На кухне, заваленной грязной посудой, я с трудом отыскал кофейник, ополоснул его, поставил на огонь, – запах и тут был ужасный. Когда вода закипела, я сделал нам по чашке кофе, расчистил уголок стола, уселся рядом с ней.
– Какой ты хороший, Мак! – бормотала она. – А времени сколько?
Был уже час ночи.
– Знаю я, какой у меня видок к часу ночи, ты не думай, милый, я про себя все знаю. А хорошо мы с тобой посидели. Прямо как на танцы съездила. Нет, подумай-ка, старая рухлядь вроде меня, а с таким шикарным кавалером вечерок провела!
– Оставь, Грейси, что уж там хорошего, – сказал я, – Весь вечер за призраками гонялись, это я виноват. Когда-нибудь мы с тобой по-настоящему посидим, без всяких призраков, только ты и я.
– Милый ты мой…
– Еще что-нибудь расскажешь?
– Если не засну, милый. Будь я лет на десять моложе, заснули бы вместе. Хотя нет, ты же не хочешь.
– Нет, Грейси. Не надо.
– Милый… – Она выпила свой кофе, голова клонится вниз, глазки еле видны за расплывшейся тушью. – Тебе ведь Сильвию надо найти, так? Знаешь, миленький, мне лучше, я ни в кого не влюблюсь, никогда. Даже в тебя, миленький. Что тебе еще сказать про Сильвию? Огорчать тебя не хочется. Ты же такой хороший.
– Меня огорчить не так просто, да и про Сильвию я достаточно знаю. Достаточно, Грейси.
– Ладно, что с меня взять? Все говорила ей: ты на меня, мол, посмотри. Ох, устала я, милый, сильно устала.
– Дальше-то что с ней сталось?
– А тебе не все равно?
– Расскажи, Грейси, – умолял я ее.
– Ты про Молли Бэнтер слыхал?
– Про какую Молли Бэнтер?
– Ну, про ту самую, из заведения. Как-то зашла к нам в балаган, как раз смена Сильвии была, увидела ее в окно и зашла, поговорила с ней, карточку свою оставила с адресом. Вот и все.
– Ты думаешь, Сильвия к ней перешла, когда ее с работы выгнали?
– Так и есть.
– И что потом?
– Что потом! Мы с ней из-за этого жутко разругались. Сильвия из дома ушла, я ждала ее, ждала, целый месяц прождала. И позвонила к Молли Бэнтер. Даже сходила туда.
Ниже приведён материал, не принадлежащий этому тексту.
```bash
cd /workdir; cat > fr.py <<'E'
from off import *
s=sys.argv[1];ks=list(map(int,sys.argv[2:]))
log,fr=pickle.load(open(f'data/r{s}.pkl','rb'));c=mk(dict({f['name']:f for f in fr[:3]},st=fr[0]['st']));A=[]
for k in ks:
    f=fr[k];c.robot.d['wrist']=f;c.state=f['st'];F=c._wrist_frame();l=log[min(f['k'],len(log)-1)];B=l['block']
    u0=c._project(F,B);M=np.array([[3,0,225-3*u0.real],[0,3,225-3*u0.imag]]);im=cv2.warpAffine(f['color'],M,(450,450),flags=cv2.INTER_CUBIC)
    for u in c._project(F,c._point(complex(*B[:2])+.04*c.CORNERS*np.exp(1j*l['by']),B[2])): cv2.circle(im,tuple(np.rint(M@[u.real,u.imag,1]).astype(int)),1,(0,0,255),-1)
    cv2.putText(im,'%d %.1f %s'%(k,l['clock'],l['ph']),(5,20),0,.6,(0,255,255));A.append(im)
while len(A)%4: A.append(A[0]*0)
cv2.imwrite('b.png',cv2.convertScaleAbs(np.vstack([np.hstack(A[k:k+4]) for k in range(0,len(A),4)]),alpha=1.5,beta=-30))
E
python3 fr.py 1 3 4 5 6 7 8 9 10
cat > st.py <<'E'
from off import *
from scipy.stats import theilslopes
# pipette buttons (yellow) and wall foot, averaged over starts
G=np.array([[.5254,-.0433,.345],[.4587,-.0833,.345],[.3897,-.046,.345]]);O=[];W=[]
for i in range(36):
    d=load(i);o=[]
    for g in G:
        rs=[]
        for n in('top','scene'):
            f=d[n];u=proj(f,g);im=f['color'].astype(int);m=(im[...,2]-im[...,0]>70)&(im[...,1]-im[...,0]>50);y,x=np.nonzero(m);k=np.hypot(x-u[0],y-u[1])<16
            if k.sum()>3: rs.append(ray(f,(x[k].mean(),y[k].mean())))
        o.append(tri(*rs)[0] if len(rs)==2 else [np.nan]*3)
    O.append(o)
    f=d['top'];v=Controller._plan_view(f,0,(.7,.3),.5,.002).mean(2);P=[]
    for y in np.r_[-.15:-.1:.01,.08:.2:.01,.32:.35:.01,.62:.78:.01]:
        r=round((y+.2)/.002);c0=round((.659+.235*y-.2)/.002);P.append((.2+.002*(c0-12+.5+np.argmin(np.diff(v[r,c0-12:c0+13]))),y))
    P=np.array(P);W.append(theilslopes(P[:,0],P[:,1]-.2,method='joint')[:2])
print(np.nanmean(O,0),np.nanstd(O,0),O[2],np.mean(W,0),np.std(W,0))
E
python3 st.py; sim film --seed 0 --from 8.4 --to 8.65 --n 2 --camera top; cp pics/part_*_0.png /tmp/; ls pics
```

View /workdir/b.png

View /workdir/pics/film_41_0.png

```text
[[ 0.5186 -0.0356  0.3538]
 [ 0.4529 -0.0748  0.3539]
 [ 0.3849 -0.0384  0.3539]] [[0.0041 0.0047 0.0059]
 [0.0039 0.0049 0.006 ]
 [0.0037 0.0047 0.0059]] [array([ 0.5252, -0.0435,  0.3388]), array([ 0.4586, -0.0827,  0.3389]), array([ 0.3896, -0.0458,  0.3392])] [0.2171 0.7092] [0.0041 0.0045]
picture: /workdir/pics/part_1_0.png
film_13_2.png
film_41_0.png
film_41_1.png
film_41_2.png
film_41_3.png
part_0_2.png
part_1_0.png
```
Никакой там Сильвии не было. Не знаю.
– Так что все-таки с ней сталось, Грейси?
– Ох милый, устала я. Ты бы шел домой, а? Что-то мозги не ворочаются.
– Сначала скажи мне, что сталось с Сильвией.
– Не могу, милый мой, не могу. Ушла она, вот и все. Куда, зачем – а черт ее знает, куда. Ушла, и с концами. Не понимаешь, что ли, куда она могла уйти? Ступай домой, Мак.
Я поднялся и тут впервые почувствовал, до чего тут жарко и душно. Рубашка промокла насквозь, хоть выжимай. Лестница казалась нескончаемой, а на улице я поймал такси.
В отеле мне подали телеграмму от Саммерса. Еще тысяча долларов на расходы.